Selanjutnya, Kepala Seksi PDMS, Rosdiana memaparkan terkait regulasi yang dikeluarkan oleh Menteri Keuangan guna percepatan realisasi APBN oleh Kementerian Negara/Lembaga. Melalui regulasi tersebut, KPPN membuka layanan penyampaian SPM melalui aplikasi eSPM mulai pukul 08.00 s.d. 17.00 waktu setempat. Selain itu, juga diatur adanya dispensasi pengajuan SPM tanpa mempersyaratkan Rencana Penarikan Dana (RPD) untuk SPM dengan jumlah tertentu sebagaimana diatur dalam PMK Nomor 197/PMK.05/2017.

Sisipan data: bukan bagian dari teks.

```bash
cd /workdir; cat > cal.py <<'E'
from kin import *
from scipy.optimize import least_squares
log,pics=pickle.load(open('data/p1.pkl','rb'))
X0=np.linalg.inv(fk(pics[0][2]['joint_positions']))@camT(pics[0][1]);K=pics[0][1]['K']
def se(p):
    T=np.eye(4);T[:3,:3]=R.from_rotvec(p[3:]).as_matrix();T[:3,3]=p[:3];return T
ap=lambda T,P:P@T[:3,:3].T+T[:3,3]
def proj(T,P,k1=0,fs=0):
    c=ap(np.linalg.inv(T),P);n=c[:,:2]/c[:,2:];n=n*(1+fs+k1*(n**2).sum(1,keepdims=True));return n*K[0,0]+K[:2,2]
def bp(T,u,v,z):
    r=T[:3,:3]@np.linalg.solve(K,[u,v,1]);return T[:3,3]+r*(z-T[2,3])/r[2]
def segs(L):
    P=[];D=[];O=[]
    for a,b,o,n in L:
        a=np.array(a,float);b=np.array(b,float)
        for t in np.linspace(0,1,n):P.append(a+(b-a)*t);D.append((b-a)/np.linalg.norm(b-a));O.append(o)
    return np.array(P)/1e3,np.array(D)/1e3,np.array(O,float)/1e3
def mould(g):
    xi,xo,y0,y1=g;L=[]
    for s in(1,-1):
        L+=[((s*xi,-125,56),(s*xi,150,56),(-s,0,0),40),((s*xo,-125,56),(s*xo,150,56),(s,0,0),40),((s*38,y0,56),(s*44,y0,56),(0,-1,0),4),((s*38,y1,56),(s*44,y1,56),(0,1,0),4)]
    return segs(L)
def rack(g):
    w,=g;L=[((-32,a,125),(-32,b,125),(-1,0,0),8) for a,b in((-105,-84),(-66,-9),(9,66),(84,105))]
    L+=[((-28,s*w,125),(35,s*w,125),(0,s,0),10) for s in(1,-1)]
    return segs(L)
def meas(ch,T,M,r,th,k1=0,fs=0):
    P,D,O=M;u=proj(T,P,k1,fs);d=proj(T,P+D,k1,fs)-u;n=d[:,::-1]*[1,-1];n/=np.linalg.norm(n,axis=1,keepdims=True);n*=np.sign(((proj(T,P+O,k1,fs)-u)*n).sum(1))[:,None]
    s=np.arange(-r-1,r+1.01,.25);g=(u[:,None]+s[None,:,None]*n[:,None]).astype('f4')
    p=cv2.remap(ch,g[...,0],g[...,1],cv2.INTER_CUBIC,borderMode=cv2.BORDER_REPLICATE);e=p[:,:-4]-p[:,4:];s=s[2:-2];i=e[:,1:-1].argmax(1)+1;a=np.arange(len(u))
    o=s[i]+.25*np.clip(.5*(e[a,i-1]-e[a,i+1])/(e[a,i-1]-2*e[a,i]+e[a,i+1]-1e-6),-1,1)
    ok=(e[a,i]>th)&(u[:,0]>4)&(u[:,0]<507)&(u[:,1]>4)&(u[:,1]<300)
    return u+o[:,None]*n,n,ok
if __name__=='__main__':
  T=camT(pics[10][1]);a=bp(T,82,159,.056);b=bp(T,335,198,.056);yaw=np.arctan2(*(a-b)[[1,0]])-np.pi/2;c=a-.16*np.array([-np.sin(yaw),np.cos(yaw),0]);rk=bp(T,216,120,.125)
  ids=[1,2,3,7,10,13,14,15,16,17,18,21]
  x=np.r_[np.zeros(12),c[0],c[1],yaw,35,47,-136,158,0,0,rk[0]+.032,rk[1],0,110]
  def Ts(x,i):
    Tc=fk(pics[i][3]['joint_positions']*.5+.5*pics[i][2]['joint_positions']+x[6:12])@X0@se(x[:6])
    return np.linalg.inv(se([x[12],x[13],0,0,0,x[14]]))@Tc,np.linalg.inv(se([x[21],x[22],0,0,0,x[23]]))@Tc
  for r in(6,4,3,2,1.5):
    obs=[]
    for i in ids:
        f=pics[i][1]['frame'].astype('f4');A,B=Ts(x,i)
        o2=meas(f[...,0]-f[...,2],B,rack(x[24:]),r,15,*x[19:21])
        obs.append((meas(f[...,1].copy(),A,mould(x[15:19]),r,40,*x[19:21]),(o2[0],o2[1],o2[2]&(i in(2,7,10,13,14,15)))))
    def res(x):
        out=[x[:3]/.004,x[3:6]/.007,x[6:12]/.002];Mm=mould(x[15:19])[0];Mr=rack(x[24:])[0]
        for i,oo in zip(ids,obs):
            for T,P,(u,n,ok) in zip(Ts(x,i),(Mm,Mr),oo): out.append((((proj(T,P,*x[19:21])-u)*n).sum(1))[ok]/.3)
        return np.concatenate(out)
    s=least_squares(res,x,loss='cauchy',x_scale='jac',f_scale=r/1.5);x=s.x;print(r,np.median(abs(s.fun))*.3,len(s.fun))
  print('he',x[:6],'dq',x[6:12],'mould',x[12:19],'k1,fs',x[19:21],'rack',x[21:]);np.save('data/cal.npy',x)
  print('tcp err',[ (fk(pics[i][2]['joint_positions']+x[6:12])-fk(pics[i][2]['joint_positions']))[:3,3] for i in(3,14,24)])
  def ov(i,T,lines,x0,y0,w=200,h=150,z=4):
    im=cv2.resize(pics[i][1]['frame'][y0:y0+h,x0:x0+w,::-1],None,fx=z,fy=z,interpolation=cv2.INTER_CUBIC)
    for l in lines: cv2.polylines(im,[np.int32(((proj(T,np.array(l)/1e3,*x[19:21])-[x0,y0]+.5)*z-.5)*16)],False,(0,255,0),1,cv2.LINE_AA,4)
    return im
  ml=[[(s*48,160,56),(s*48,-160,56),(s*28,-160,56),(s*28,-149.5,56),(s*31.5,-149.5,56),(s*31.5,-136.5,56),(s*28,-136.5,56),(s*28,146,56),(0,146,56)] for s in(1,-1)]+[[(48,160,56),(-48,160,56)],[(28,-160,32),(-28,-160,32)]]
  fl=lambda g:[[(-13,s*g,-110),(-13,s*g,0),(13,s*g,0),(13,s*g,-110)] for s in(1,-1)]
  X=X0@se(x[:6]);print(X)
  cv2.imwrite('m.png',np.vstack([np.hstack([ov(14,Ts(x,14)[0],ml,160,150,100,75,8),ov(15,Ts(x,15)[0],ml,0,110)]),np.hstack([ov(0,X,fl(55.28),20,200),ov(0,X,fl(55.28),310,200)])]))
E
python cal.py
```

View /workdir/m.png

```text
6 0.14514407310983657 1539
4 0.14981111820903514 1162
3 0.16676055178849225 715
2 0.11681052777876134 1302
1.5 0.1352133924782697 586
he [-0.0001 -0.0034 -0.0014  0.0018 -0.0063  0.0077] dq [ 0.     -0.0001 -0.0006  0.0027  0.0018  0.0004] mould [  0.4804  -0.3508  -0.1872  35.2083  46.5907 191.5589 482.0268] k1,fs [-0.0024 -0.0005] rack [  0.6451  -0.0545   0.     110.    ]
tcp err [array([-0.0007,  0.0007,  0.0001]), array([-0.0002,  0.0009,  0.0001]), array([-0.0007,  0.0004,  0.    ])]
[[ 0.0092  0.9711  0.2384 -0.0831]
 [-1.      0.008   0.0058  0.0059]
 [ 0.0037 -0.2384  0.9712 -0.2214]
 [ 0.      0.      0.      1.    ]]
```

Sementara itu, Kepala Seksi Bank, Ruswanto menyampaikan secara lebih detil terkait regulasi Peraturan Menteri Keuangan RI Nomor 183/PMK.05/2019 tentang Pengelolaan Rekening Pengeluaran Milik Kementerian Negara/Lembaga. Secara garis besar melalui regulasi tersebut sebagai upaya memodernisasi pelaksanaan anggaran melalui pengelolaan rekening pengeluaran berbasis virtual yang terkonsolidasi dan optimalisasi saldo rekening pengeluaran.
Diharapkan, melalui kegiatan sosialisasi secara daring tersebut mitra kerja KPPN Watampone dapat memahami adanya regulasi baru serta dapat melakukan percepatan realisasi APBN dengan tetap memperhatikan akuntabilitas untuk mewujudkan tata kelola pemerintahan yang baik (Good Governance).